Несмотря на внешне химический подход, наш соотечественник Н.А. Фигуровский в коллективной монографии «Возникновение и развитие химии с древнейших времен до XVII века. Всеобщая история химии» наиболее полно в русскоязычной научной литературе, освещающей хронологию алхимии, также обращает внимание на тот факт, что по некоторым литературным памятникам, дошедшим до нас со времен эллинистического Египта, в том числе и рецептурно-химическим сборникам, можно судить, что «они не представляли собой записок обычных мастеров-ремесленников, а скорее – представителей так называемого „священного тайного искусства“, получившего в Александрии весьма широкое развитие»[63]. Однако он делает вывод, что это «священное тайное искусство» представляло собой изготовление золотоподобных сплавов – то есть попросту – подделок. Причем, изучение способов «„превращения“ неблагородных металлов в золото сводилось к трем путям: 1) изменение поверхности окраски подходящего сплава либо воздействием подходящих химикатов, либо нанесением на поверхность тонкой пленки золота; 2) окраска металлов лаками подходящего цвета; 3) изготовление сплавов, внешне похожих на подлинное золото и серебро»[64]. Эти и подобные рецепты превращения сохранились в так называемых «Лейденском папирусе X» (ЛП) и «Стокгольмском папирусе» (СП) и неоднократно анализировались в историко-химической литературе.
По описанию Н.А. Фигуровского, часть ЛП посвящена изготовлению золотосеребряного сплава, называвшегося «азем», а также он содержит несколько рецептов получения серебро- и золотоподобных предметов, изготовленных из меди. В ряде рецептов описываются и другие методы придания изделиям из меди вида настоящего золота и вообще приемы обработки поверхностей неблагородных металлов (меди) с целью придания им внешнего вида благородных. Несколько рецептов ЛП посвящены способам окраски различных изделий яркими красками.

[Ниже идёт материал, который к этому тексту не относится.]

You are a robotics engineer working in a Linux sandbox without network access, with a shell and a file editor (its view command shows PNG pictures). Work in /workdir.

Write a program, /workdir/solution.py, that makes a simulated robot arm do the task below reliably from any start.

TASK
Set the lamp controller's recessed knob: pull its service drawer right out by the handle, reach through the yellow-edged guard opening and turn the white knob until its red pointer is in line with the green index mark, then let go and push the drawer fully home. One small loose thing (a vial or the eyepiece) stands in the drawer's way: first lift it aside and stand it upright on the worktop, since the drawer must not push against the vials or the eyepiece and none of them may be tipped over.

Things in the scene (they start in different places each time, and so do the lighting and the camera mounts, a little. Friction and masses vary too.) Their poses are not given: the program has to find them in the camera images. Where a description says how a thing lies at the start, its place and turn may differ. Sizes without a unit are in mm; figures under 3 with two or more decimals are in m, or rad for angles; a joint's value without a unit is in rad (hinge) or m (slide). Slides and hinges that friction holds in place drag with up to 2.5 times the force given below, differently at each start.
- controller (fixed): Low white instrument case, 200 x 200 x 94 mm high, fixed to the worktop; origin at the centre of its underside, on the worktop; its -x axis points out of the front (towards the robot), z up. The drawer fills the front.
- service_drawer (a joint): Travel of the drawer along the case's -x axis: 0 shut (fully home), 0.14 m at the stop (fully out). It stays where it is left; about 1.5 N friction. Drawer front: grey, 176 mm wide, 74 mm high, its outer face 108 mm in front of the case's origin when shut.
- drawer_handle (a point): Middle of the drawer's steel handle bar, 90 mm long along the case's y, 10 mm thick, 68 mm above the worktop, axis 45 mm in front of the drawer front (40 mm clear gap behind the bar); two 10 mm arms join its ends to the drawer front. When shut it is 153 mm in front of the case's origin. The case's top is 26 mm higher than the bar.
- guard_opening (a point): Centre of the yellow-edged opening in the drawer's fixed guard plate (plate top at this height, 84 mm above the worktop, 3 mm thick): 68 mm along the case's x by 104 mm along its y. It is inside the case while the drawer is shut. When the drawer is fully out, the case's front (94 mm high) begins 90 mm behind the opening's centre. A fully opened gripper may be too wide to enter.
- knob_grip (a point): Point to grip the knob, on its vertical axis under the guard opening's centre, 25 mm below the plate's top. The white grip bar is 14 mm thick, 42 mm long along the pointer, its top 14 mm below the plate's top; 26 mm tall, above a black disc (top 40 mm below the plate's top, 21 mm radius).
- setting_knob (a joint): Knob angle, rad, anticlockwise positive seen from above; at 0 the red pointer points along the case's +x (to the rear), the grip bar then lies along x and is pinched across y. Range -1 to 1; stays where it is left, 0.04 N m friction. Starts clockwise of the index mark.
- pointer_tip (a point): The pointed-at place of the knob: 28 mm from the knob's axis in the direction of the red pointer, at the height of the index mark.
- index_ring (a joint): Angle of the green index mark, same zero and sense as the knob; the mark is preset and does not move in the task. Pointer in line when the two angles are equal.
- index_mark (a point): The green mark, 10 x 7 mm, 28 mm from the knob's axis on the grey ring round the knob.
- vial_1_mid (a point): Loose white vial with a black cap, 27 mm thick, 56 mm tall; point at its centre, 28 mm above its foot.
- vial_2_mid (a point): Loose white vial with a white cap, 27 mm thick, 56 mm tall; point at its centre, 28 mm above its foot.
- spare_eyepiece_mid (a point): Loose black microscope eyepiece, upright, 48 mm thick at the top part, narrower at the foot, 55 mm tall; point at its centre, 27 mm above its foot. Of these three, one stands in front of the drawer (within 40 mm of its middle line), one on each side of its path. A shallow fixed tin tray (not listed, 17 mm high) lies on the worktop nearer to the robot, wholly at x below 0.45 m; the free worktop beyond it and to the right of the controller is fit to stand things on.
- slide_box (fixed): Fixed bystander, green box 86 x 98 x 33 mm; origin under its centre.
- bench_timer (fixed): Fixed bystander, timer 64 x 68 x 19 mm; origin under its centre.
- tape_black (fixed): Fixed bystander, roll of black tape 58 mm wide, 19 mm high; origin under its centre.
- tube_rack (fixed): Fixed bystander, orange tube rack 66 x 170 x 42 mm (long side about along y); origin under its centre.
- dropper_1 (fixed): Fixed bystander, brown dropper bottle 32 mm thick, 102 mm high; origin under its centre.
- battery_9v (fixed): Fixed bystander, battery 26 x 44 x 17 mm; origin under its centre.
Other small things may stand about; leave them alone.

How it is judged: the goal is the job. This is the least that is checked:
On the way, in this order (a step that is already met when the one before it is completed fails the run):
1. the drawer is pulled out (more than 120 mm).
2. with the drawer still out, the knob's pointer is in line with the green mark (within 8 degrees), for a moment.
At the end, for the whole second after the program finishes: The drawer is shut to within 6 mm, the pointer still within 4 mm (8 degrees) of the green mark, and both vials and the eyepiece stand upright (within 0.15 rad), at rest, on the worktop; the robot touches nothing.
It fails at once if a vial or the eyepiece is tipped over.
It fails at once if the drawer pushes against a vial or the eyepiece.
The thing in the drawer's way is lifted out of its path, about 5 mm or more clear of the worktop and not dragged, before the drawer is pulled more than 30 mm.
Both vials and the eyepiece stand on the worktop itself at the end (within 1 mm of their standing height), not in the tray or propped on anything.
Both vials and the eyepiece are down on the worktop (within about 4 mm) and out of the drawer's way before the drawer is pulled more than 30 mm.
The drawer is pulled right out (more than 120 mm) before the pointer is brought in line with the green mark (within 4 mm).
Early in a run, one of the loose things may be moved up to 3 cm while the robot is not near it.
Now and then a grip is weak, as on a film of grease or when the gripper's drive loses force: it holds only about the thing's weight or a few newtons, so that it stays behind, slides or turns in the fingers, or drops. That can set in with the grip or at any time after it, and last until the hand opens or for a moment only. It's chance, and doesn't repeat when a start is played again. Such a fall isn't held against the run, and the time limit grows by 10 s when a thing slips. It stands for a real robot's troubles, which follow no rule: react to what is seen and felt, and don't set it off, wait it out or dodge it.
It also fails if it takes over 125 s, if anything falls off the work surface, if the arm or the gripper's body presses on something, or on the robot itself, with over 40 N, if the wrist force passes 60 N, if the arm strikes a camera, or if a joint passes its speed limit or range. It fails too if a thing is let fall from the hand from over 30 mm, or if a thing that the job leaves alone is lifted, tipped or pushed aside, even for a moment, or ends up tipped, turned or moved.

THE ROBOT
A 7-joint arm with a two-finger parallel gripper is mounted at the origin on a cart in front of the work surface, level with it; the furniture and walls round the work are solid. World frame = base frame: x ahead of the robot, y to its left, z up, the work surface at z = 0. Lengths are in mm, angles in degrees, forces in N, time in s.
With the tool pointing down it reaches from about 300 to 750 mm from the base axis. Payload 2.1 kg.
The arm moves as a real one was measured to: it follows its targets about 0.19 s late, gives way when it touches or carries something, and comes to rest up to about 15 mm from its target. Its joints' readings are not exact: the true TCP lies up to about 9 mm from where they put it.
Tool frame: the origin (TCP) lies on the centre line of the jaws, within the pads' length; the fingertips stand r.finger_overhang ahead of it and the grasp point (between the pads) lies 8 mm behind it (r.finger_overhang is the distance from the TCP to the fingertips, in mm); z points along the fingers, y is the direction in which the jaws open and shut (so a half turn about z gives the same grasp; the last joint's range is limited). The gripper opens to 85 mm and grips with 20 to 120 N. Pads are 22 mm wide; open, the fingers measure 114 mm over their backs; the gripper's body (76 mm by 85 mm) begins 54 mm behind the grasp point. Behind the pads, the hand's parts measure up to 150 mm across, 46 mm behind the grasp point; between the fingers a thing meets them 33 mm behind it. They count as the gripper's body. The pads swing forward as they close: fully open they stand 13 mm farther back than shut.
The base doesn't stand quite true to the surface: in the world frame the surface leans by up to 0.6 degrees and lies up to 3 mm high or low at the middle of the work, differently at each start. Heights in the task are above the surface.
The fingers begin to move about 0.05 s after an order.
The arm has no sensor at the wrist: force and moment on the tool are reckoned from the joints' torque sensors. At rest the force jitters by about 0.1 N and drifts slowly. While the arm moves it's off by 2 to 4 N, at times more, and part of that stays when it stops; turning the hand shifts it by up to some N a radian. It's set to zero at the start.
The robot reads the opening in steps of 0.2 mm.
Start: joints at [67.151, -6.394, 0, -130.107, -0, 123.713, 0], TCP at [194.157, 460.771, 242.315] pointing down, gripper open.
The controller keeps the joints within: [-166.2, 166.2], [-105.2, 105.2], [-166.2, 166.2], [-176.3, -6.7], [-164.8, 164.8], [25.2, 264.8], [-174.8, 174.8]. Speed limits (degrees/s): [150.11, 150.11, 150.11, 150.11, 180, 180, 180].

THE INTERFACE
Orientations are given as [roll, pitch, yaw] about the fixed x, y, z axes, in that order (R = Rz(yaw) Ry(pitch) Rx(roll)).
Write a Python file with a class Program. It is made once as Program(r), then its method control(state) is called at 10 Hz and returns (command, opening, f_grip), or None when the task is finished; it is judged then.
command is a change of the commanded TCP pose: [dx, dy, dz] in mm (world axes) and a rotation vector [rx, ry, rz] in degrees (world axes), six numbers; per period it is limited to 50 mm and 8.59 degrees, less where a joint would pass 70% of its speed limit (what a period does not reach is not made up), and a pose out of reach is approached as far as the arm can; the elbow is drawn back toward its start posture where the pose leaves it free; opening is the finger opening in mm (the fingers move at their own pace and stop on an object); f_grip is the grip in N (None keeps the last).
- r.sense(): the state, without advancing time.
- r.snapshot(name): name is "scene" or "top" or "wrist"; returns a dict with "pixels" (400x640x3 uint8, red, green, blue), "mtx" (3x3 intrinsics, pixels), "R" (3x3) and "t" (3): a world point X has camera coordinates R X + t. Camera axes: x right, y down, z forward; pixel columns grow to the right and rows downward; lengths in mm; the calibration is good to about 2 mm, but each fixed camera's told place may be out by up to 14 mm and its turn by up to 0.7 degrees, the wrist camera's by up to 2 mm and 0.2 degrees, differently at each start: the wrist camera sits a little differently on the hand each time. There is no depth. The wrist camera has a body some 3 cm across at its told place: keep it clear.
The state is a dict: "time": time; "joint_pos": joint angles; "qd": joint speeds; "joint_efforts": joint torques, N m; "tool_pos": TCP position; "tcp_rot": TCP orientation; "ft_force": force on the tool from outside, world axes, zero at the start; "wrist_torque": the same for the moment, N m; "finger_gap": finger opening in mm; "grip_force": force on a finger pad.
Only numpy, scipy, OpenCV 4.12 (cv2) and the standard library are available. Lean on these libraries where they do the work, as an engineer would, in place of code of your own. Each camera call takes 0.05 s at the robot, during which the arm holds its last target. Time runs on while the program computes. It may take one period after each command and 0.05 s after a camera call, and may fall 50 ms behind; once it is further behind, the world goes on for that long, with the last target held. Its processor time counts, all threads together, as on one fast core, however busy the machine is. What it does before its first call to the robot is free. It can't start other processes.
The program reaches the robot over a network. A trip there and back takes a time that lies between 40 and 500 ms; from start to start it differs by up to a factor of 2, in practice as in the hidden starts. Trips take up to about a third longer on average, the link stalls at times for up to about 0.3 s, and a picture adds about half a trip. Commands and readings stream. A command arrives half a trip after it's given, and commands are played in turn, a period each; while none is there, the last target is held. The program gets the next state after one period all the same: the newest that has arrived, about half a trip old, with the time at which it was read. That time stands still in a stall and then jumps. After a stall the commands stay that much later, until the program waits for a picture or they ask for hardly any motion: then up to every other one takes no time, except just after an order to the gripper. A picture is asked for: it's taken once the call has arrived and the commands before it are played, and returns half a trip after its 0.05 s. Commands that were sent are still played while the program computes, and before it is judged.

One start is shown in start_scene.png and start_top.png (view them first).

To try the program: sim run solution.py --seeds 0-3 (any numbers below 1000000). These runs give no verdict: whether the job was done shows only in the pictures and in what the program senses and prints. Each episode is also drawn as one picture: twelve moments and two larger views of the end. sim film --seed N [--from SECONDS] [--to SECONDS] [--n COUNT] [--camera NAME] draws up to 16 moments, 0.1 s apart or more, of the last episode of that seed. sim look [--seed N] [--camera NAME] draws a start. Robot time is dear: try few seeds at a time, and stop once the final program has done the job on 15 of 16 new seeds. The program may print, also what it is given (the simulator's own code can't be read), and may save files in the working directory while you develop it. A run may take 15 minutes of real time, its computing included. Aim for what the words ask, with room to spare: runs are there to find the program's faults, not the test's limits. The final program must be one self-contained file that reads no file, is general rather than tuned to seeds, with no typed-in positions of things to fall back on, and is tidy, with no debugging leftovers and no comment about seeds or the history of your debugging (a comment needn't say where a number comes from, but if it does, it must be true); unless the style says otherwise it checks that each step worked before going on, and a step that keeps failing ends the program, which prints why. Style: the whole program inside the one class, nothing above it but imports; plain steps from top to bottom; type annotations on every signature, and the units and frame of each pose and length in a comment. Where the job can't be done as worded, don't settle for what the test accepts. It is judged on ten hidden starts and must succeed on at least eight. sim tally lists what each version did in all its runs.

В свою очередь, описанные в СП приемы ремесленной химической техники в основном не расходятся с предписаниями Лейденского папируса. Основная часть СП посвящена изготовлению жемчуга и других поддельных драгоценных камней, главным образом путем добавок к стеклообразной основе различных окрашиваемых веществ. Все это «священное тайное искусство» получило в последние столетия существования александрийской алхимии широкое распространение и, по крайней мере, частично стало «секретным достоянием» ремесленников – химиков. Таким образом в первые столетия новой эры, по мнению В.Л. Рабиновича, существовала связь между представителями «священного тайного искусства» и ремесленниками-химиками. В дальнейшем, однако, эти связи в значительной степени оказались утраченными. В качестве примера он приводит следующие стадии процесса «священного тайного искусства»:
«I. Тетрасомия (от гр. сома – тело). Исходный сплав изготовляется из олова, свинца. Меди и железа. Поверхность его черна.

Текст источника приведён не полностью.